4. A vibration demolding device for SK-2 double-block sleepers according to claim 1, characterized in that, The first support bases (101) are arranged parallel to each other and independently.
5. A vibration demolding device for SK-2 double-block sleepers according to claim 1, characterized in that, The lifting module consists of a third support base (301) and a lifting frame (302). The lifting frame (302) is the moving part of the lifting module. The third support base (301) is arranged on both sides of the transport track (6). A lifting motor (303) is installed on the third support base (301). The lifting frame (302) is connected to the output end of the lifting motor (303). The lifting frame (302) is placed below the mold (5). The lifting motor (303) drives the lifting frame (302) to perform reciprocating motion to lift the mold (5).
6. A vibration demolding device for SK-2 double-block sleepers according to claim 1, characterized in that, The lifting points are symmetrically distributed on the bottom surface of the mold (5).

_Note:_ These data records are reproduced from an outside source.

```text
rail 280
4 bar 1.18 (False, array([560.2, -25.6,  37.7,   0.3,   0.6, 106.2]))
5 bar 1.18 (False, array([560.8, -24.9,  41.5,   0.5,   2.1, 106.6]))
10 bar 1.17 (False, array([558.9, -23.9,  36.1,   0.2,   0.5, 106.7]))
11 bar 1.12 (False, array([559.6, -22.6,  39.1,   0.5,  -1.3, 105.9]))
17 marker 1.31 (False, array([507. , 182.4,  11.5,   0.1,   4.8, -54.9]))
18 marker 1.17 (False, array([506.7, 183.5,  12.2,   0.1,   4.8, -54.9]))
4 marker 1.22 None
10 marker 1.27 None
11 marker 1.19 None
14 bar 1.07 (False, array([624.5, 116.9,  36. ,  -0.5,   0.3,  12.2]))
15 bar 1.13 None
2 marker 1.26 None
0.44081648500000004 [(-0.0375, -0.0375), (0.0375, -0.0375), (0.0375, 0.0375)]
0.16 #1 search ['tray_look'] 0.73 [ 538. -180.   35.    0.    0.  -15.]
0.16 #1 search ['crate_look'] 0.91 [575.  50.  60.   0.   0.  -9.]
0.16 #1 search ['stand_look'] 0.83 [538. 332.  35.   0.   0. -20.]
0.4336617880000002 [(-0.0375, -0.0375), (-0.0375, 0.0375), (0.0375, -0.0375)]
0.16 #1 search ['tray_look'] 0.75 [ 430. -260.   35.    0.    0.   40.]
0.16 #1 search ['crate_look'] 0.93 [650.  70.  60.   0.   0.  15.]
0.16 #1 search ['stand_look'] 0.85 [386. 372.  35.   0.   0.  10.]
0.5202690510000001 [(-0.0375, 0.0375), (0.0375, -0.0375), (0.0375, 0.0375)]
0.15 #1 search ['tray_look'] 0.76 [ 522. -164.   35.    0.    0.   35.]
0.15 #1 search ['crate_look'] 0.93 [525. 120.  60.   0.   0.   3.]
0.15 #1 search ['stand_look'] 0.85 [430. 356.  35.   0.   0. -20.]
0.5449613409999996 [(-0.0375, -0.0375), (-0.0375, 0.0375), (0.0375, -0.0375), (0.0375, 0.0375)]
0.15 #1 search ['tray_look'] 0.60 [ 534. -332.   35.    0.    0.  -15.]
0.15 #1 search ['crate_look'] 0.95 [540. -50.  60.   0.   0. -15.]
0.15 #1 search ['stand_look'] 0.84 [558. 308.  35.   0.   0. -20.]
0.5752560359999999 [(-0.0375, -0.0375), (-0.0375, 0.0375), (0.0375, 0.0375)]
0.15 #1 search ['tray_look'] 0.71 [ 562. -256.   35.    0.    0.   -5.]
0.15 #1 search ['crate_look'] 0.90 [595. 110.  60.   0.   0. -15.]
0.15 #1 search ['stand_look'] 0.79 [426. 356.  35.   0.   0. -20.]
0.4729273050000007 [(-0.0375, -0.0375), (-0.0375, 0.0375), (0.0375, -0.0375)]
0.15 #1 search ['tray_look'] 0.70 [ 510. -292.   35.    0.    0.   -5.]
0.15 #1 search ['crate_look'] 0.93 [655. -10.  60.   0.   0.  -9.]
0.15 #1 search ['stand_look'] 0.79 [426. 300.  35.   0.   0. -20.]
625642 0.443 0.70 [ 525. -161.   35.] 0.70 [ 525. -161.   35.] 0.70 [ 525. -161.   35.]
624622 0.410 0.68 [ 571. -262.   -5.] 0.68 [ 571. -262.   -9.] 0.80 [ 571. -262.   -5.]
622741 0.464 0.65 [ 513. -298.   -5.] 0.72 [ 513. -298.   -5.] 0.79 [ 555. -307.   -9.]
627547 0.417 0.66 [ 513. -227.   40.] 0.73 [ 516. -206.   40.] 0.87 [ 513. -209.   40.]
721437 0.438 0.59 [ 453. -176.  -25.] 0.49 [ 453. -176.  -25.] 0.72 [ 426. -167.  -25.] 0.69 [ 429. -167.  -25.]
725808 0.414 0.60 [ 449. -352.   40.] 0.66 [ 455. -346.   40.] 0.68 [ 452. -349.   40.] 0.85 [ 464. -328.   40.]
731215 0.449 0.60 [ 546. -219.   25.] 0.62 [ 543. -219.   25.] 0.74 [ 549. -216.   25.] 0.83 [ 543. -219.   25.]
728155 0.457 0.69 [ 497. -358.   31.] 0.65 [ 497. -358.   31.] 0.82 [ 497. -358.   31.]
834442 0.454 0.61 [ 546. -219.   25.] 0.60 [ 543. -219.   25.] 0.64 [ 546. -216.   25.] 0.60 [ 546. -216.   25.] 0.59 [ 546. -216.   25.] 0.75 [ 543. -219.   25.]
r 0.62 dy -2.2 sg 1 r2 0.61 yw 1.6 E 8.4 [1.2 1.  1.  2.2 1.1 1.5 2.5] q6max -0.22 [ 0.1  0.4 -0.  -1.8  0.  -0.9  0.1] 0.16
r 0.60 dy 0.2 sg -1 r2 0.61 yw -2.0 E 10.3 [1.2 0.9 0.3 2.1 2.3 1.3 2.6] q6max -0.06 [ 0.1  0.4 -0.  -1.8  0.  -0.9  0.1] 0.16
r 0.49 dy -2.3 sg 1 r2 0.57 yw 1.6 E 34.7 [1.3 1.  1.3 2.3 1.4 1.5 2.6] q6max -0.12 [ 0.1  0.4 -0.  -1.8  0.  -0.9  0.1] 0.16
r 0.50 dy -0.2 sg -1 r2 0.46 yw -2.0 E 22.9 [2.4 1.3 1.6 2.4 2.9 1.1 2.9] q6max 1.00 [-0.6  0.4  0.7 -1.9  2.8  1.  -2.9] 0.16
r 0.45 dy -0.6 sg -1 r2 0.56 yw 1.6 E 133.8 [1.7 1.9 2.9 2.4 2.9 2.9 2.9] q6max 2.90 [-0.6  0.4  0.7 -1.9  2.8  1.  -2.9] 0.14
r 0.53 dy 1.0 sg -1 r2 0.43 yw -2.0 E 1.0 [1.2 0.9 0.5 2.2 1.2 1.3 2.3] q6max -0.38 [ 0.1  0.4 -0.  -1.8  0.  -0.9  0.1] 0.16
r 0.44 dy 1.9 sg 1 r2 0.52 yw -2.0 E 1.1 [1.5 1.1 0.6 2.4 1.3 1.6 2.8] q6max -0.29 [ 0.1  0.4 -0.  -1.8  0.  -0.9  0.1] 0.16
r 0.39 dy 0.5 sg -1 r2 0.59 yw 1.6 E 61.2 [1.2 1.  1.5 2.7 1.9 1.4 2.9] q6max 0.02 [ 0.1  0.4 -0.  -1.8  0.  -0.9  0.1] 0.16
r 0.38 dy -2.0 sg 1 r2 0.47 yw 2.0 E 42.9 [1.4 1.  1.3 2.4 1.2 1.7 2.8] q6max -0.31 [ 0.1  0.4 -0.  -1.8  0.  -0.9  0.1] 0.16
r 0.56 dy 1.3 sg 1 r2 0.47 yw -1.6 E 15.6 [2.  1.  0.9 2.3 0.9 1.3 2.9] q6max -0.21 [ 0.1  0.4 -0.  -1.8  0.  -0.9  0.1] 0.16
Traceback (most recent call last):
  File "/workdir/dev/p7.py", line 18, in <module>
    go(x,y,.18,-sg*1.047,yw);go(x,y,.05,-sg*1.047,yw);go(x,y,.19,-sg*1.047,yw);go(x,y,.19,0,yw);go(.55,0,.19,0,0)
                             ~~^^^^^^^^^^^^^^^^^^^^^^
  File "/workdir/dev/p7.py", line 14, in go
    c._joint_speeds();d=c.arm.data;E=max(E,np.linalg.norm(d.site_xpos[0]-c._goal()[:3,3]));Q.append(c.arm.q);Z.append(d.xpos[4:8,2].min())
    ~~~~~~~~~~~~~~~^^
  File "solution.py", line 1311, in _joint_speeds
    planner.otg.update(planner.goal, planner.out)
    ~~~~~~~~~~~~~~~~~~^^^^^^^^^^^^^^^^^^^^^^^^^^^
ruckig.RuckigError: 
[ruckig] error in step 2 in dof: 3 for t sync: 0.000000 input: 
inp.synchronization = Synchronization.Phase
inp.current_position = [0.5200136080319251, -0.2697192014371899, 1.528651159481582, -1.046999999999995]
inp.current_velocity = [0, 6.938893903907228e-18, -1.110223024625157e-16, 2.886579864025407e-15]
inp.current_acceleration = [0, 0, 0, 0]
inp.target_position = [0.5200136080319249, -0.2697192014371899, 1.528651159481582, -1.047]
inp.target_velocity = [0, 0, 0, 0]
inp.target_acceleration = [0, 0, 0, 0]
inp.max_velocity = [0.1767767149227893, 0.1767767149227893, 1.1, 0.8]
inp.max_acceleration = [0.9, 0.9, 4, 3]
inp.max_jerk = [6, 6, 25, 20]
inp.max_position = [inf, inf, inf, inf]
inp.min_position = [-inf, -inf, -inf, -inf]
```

7. A vibration demolding device for SK-2 double-block sleepers according to claim 1, characterized in that The length of the frame where the mold (5) contacts the second support (201) is greater than the length of the second support (201).
8. A vibration demolding device for SK-2 double-block sleepers according to claim 1, characterized in that, The limiting groove (202) is the gap between the limiting blocks (203) arranged symmetrically or staggeredly on the positioning surface.